Mrs Chimezie said that IWA also established a primary school in Lagos with the mission to exclusively teach the Igbo, cultures and tradition.

She, however, regretted that the initiative was being threatened by the lack of teachers to teach Igbo. 

She said that as part of its advocacy initiatives, IWA planned to hold an elaborate celebration of this year’s United Nations Mother Tongue Day on February 24 in Owerri

She said they planned to use the event to appeal to Houses of Assembly in the South-East, churches, traditional rulers, Igbo groups and socio-cultural organisations to make laws and bylaws to enforce the mandatory speaking of the Igbo in schools and public events.

Mrs Chimezie listed the mission of IWA to include ensuring the sustainability and propagation of Igbo and cultural values across generations.

“Our mission is also to restore the glory of the Igbo woman through economic empowerment, promotion of Igbo education and reviving the rich Igbo culture,” she said.

She also said that the assembly planned to establish Igbo training centres in the 36 states of the federation and in the Diaspora.

She said, “It is also our mission to revive and reform our native laws and customs through defining the roles of wives in the home. We shall protect the women’s right to own property and control their earnings, encouraging intra-marriage among Igbo people and reviving the custom of collective child training.”

Mrs Chimezie further said that the group intended to promote agriculture as an important component of its mission statement through cooperatives, mechanised farming and provision of equipment to enhance productivity.

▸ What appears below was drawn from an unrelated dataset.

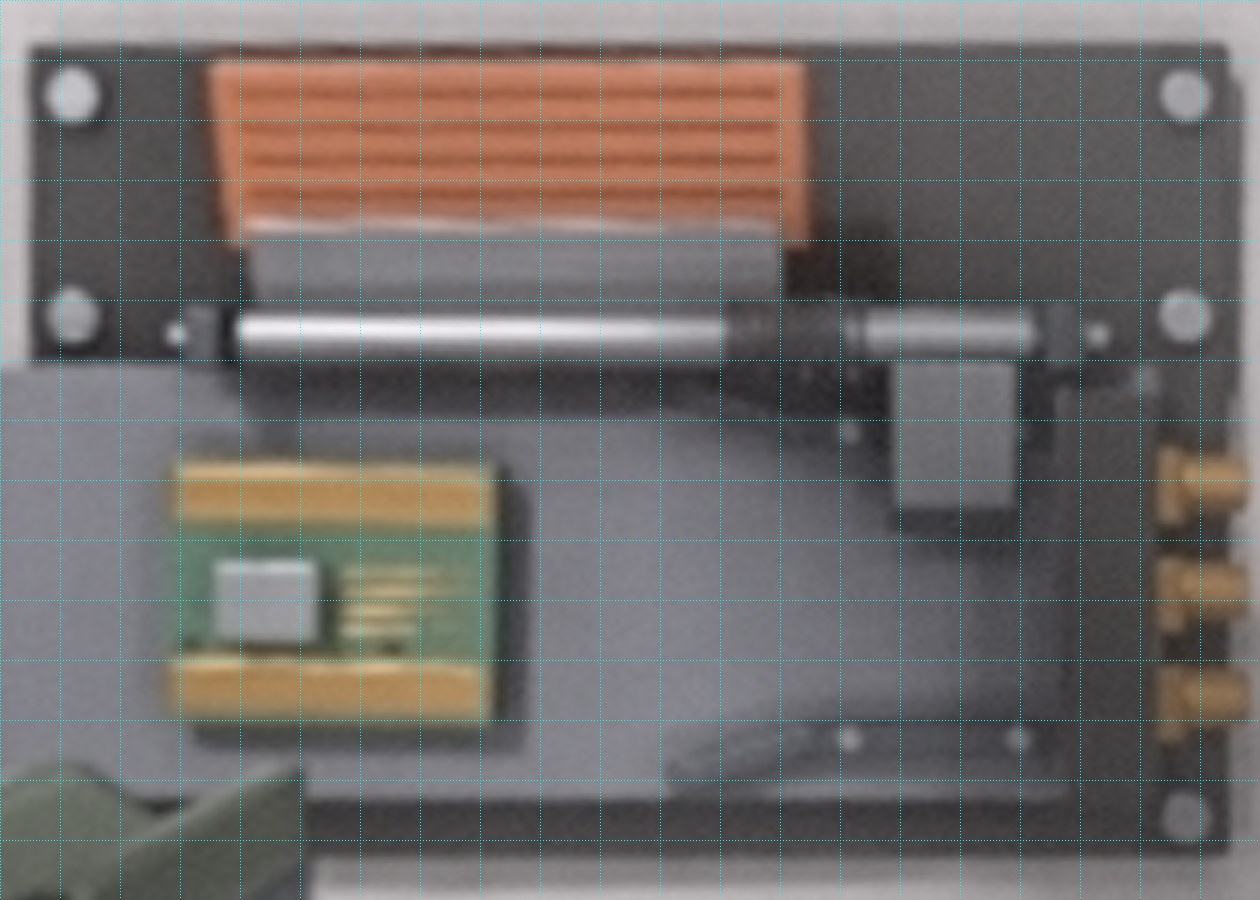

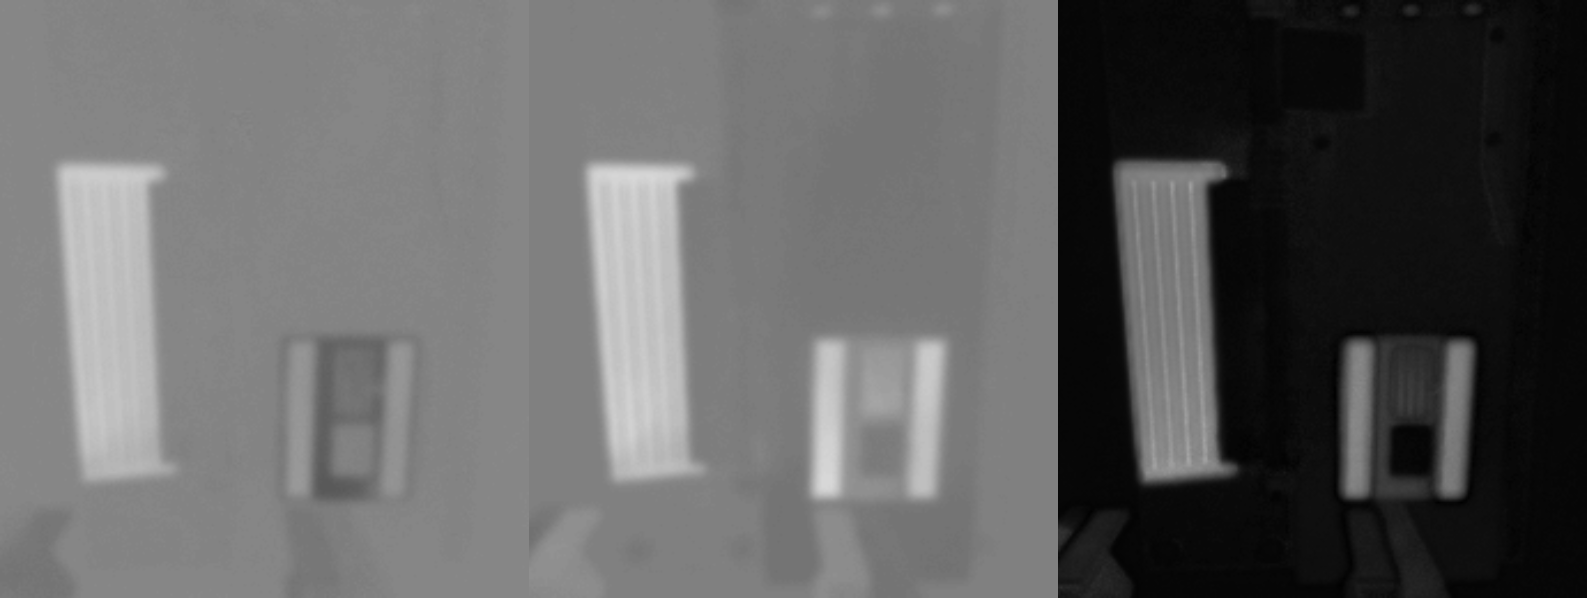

She said that already, the group had started organising workshops for women on the processing of raw agricultural produce, including rice, cassava and palm oil, amongst others, into finished goods.

“We also want to join the men to develop industries in the South-East by creating an enabling environment, where our people can invest in a venture and it will thrive. We plan to encourage our businessmen and women, who are into importation, to go into production and site processing industries in the zone to take our teeming unemployed youths out of the streets.

“When we have industries in the South-East that create employment, our people will stop migrating to other parts of the world.

Stopping the mass exodus from here will help to grow our youth population, which is essential for the economic development of the zone,” she said.

Mrs Chimezie, who was flanked at the briefing by officials of the group in Abia, said that IWA was formed by its national leader, Mrs Maria Okwo in 2008 and later merged with her own “Onye mara nwanneya” (know thy brother – IWA slogan), in 2020.

She said that the assembly had affiliated to Ohanaeze Ndigbo Worldwide, led by Chief Emmanuel Iwuanyanwu as President-General.